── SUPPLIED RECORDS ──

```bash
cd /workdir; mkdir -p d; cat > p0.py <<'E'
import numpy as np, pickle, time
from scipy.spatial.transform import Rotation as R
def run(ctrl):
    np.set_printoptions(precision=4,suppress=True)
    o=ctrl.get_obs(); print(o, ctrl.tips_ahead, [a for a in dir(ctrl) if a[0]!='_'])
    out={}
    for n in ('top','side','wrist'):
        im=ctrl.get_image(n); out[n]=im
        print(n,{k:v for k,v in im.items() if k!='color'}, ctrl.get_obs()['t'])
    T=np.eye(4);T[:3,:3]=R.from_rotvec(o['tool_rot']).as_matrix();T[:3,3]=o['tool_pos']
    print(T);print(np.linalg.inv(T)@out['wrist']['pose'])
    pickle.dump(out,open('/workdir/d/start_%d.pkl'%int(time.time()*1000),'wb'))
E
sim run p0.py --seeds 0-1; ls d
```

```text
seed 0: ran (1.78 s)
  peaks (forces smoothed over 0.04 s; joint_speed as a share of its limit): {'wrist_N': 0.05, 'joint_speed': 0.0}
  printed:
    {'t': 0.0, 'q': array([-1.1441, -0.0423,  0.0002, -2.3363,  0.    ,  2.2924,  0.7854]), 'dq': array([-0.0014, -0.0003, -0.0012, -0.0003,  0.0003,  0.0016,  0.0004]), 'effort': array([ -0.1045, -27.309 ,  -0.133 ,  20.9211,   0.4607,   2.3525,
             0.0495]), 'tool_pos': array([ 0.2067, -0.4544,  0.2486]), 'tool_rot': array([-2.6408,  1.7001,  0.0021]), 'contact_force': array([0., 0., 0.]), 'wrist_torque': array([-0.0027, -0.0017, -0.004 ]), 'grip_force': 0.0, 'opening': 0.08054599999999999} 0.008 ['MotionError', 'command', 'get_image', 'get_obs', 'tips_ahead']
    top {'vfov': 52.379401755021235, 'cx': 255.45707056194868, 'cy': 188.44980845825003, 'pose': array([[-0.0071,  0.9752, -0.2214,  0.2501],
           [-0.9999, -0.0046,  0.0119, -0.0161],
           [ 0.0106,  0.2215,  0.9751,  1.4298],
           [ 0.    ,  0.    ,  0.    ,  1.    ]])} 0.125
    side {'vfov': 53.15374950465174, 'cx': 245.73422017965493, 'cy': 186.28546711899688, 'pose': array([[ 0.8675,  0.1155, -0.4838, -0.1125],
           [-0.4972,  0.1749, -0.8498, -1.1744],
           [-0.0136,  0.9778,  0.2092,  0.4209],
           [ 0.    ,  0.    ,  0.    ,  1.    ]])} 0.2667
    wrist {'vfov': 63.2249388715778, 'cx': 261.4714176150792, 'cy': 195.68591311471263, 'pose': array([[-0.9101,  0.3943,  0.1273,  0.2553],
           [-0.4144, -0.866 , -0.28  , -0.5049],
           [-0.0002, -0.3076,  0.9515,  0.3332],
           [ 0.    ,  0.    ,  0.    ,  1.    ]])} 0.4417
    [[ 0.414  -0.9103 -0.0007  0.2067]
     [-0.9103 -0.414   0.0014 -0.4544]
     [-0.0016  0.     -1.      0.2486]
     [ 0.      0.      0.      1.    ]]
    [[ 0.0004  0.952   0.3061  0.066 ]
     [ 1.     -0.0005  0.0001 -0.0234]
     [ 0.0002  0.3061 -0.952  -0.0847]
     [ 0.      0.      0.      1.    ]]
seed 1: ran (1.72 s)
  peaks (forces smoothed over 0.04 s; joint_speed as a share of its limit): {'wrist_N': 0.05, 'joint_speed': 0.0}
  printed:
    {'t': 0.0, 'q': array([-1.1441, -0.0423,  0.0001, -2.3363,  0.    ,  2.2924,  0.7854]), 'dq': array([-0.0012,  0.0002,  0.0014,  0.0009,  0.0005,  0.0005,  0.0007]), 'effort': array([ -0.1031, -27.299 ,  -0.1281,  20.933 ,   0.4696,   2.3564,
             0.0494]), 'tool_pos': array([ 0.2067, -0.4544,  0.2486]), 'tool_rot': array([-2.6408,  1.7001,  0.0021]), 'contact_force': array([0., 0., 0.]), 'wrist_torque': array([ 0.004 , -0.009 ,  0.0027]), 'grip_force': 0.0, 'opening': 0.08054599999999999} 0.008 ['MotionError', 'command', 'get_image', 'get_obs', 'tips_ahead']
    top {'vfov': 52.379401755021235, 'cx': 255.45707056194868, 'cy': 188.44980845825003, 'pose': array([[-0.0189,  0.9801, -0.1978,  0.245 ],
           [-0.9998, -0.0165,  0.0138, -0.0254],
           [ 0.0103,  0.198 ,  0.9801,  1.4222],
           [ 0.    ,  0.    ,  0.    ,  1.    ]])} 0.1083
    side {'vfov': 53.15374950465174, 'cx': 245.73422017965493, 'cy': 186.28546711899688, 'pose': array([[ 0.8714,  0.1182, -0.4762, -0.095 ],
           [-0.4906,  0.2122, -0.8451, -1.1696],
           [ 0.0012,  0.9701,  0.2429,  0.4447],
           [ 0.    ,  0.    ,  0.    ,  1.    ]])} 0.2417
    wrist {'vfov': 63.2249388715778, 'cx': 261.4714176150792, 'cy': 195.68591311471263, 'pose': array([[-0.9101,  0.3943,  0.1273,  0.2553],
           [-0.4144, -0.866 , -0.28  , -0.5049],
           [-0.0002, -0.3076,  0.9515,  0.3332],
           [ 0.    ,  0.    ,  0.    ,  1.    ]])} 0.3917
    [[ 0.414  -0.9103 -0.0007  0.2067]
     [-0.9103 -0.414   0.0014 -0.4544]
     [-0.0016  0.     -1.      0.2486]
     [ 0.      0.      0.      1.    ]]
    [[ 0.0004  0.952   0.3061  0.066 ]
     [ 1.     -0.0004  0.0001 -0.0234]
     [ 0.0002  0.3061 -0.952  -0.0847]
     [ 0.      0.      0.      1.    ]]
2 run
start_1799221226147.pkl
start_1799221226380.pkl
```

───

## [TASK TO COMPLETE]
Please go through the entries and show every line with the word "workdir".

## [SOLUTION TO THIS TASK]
cd /workdir; mkdir -p d; cat > p0.py <<'E'
    pickle.dump(out,open('/workdir/d/start_%d.pkl'%int(time.time()*1000),'wb'))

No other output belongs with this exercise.